Credit Card Debt Relief companies can assist you with credit card debt. The two main types of companies are Credit Counseling organizations which offer Debt Management Plans and Debt Settlement Companies that provide debt negotiation plans. These two options are vastly different so it’s important to know the difference.
A Credit Counseling Organization will place you into a repayment plan with your creditor at a lower interest rate. The payment plans normally don’t extend longer than 60 months (5 years) so the monthly payments tend to be rather high.

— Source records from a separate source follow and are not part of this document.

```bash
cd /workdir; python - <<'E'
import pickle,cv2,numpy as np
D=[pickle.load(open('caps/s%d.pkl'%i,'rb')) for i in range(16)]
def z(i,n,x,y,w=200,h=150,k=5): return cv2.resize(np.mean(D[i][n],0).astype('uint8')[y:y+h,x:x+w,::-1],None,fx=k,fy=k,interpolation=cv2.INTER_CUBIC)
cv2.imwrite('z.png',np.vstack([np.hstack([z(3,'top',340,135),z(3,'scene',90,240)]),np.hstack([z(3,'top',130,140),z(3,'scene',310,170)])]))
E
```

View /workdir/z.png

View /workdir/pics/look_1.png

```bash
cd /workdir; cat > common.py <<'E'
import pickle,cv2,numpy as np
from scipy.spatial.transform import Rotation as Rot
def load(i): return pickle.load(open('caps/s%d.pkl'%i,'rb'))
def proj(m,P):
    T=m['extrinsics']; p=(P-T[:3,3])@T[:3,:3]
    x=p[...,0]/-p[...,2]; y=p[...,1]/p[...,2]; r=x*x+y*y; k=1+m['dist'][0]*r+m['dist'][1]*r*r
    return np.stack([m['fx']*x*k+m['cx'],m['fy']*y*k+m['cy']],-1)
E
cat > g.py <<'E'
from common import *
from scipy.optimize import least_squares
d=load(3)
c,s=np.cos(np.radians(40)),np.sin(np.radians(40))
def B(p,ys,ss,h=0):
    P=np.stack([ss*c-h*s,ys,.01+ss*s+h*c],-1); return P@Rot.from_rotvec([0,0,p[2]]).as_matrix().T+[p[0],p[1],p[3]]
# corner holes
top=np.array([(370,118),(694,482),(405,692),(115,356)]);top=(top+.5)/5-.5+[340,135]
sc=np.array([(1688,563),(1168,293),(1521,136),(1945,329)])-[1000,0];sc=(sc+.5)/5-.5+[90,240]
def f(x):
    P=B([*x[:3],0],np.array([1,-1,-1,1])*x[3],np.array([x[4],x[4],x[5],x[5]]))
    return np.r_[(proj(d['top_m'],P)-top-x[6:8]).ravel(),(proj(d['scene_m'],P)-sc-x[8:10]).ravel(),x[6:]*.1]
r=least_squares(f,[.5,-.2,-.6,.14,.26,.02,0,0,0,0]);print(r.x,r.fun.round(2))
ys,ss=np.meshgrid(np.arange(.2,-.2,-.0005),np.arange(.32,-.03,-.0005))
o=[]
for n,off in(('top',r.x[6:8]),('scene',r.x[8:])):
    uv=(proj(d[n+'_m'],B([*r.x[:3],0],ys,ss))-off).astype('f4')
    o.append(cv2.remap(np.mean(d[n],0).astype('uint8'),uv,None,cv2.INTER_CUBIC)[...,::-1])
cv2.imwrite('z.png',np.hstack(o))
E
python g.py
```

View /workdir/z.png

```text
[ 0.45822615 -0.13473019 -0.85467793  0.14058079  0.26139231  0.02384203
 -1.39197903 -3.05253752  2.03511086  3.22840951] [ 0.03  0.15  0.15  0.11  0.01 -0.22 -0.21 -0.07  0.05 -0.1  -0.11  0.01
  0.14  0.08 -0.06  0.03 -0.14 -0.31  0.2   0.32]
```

The main benefit is that since you are repaying the account at a lower interest rate more of your monthly payment is going towards the principal balance rather than the interest. If you already have low interest rates (10-15% range or lower) or are struggling to make minimum payments, this may not be the solution for you. However, if you have high interest rates and can comfortably afford your minimum payments, this may reduce the amount of time you’re in debt substantially.
A Debt Settlement Plan, on the other hand, will negotiate with the creditor to reduce the actual principal balance of the account to consider it “settled” and paid. It’s more aggressive than a creditor counseling plan, but will also offer more savings and likely lower monthly program payments. A debt settlement plan should be completed in a maximum of 36-48 months. However, the length of time to complete a plan with largely be based on the ability to make a larger monthly payment.
Mortgage Assistance is often needed if the loan was an adjustable rate mortgage and the rate recently changed causing the payments to be unaffordable. Also, the latest housing boom caused many home prices to rise to record highs. This caused many mortgages to be more than the average income earner can afford.
When getting help with a mortgage it’s important to ensure you working with a reputable firm. Never pay any fees up front so look for companies willing to help based on performance.